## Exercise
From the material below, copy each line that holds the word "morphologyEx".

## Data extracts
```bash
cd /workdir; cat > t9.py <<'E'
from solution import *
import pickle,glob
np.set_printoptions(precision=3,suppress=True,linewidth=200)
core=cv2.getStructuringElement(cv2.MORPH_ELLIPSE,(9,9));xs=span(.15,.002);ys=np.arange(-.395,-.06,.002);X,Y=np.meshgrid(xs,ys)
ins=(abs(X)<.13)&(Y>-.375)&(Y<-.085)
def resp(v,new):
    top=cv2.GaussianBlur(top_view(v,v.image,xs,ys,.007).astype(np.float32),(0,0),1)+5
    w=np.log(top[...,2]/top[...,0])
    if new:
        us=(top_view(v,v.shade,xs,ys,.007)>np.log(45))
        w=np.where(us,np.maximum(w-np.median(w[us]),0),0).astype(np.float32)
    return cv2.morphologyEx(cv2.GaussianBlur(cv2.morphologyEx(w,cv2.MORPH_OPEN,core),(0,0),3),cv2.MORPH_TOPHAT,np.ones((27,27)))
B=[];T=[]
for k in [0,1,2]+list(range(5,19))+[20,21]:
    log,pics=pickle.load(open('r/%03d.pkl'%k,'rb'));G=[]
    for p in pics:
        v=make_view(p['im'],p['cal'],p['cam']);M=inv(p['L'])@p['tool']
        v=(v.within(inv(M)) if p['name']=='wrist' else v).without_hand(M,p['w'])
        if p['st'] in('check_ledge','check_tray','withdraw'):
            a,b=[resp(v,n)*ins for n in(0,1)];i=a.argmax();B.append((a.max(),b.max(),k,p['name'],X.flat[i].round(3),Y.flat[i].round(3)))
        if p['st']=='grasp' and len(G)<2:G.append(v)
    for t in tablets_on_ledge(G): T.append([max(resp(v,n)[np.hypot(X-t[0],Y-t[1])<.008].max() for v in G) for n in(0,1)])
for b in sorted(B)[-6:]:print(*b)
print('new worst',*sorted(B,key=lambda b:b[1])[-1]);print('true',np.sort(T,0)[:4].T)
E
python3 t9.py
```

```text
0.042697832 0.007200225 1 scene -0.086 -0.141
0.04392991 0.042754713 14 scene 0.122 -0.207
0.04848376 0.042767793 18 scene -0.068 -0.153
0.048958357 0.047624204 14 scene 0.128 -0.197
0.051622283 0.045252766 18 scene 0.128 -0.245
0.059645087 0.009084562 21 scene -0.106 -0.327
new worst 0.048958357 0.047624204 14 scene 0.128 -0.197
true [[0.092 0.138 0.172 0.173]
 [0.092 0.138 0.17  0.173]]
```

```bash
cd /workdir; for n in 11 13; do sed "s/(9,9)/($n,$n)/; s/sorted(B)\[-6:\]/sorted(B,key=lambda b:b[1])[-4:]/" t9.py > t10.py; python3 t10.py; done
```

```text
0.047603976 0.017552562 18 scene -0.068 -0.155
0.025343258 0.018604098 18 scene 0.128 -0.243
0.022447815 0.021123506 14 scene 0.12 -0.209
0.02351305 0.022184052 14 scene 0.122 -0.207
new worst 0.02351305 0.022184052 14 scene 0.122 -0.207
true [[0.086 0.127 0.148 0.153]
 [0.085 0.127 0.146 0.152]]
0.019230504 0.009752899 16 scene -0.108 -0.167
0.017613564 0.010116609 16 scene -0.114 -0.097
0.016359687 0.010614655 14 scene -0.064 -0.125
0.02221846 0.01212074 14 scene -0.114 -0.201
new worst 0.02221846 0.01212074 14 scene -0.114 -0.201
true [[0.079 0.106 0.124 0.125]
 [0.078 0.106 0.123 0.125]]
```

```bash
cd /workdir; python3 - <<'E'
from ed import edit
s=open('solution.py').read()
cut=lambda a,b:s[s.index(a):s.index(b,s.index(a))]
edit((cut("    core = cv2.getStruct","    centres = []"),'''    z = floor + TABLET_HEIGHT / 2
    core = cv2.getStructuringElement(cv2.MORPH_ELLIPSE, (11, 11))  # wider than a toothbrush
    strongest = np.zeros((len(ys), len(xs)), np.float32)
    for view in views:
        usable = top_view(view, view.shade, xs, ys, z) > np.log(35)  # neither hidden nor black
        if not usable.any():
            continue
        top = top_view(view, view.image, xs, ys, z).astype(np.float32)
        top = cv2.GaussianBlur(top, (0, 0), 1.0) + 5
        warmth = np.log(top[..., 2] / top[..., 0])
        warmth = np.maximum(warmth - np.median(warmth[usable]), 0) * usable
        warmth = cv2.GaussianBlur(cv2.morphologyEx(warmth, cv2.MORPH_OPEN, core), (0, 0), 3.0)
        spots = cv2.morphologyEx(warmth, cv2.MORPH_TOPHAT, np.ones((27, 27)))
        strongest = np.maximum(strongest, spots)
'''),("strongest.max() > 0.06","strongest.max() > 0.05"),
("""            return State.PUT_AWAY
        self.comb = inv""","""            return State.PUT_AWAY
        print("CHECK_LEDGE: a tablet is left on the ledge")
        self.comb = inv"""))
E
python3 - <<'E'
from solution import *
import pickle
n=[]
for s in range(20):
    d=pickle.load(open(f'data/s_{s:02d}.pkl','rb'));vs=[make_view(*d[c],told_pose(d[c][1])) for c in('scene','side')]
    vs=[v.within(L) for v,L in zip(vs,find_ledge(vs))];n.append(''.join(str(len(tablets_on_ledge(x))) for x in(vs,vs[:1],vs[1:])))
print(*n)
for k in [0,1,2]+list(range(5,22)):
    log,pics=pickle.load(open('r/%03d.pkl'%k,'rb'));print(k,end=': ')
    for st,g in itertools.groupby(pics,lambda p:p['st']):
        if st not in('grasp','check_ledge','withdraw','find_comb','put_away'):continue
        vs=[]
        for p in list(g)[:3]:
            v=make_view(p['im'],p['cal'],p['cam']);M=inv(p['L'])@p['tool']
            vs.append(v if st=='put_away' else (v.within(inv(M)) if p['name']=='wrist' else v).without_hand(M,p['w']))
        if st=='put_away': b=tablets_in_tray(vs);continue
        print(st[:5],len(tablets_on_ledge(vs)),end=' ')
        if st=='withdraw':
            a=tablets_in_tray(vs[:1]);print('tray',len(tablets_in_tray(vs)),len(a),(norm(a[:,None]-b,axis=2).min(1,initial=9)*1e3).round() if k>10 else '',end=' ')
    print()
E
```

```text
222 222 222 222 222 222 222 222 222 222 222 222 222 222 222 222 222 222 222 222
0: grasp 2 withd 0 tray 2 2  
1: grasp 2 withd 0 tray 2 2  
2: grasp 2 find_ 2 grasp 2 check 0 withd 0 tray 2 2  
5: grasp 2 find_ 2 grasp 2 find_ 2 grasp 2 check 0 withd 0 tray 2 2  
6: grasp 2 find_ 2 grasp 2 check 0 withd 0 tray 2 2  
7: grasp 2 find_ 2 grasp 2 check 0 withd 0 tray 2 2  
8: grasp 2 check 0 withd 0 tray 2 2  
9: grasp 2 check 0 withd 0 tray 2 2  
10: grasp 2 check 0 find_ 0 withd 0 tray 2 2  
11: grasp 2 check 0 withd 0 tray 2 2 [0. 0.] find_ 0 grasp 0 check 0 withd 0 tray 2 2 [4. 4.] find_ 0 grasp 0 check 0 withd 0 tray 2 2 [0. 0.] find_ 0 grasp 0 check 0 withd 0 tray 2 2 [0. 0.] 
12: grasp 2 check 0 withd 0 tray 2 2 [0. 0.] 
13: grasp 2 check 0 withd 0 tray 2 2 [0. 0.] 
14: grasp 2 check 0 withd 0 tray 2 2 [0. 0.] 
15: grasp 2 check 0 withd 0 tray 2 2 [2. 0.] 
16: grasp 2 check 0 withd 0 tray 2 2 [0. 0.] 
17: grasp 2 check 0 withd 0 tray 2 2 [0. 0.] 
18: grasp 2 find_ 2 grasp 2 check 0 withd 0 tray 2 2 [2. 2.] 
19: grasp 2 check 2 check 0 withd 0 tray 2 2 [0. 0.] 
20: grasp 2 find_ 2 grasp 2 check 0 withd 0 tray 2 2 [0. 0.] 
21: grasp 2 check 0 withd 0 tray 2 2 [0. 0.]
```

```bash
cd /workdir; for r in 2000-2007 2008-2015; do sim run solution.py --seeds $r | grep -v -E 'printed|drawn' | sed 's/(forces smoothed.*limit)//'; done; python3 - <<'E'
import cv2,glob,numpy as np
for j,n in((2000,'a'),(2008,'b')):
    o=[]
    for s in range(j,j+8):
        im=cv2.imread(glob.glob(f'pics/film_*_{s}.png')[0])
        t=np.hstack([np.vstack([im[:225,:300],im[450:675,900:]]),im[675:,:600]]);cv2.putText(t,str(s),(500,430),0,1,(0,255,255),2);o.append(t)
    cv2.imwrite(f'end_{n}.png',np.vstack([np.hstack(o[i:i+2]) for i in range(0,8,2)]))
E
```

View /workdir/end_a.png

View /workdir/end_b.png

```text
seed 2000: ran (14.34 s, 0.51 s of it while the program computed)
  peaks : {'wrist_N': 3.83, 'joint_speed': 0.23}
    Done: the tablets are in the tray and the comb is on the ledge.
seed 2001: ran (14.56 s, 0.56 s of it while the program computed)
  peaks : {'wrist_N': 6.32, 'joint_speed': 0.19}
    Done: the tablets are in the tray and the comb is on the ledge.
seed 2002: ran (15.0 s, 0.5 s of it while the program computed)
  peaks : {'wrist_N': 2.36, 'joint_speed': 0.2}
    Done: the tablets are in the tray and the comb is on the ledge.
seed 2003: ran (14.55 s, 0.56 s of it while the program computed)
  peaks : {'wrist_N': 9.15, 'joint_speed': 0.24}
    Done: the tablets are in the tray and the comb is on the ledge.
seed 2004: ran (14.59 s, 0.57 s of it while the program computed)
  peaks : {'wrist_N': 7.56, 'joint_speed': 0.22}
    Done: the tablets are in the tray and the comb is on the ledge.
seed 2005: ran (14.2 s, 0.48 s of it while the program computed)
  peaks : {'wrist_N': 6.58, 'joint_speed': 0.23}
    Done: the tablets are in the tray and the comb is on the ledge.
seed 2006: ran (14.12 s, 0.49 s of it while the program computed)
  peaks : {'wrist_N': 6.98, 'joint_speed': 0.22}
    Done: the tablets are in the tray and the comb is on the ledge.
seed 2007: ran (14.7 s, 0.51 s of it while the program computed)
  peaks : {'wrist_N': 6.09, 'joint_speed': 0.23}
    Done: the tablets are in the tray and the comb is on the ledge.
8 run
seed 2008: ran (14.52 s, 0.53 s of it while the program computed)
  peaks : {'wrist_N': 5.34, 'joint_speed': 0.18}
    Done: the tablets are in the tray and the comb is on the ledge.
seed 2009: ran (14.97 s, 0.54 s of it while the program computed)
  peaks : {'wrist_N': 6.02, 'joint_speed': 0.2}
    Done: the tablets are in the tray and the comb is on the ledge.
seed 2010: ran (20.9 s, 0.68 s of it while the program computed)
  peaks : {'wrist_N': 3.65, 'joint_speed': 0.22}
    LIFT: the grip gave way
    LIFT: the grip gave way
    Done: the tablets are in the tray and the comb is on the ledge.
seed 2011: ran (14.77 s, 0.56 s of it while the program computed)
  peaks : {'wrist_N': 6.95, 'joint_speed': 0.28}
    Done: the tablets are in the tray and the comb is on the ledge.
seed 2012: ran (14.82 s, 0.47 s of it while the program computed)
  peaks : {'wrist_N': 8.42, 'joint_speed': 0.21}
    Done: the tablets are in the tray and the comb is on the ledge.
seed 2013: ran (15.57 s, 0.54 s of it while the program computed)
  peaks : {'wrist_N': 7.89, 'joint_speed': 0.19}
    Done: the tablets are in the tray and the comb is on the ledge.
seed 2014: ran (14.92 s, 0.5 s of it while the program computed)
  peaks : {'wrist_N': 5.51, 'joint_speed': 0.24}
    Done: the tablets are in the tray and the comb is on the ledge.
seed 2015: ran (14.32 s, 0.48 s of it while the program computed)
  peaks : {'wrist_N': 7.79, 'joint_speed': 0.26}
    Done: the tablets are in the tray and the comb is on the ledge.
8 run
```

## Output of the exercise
    return cv2.morphologyEx(cv2.GaussianBlur(cv2.morphologyEx(w,cv2.MORPH_OPEN,core),(0,0),3),cv2.MORPH_TOPHAT,np.ones((27,27)))
        warmth = cv2.GaussianBlur(cv2.morphologyEx(warmth, cv2.MORPH_OPEN, core), (0, 0), 3.0)
        spots = cv2.morphologyEx(warmth, cv2.MORPH_TOPHAT, np.ones((27, 27)))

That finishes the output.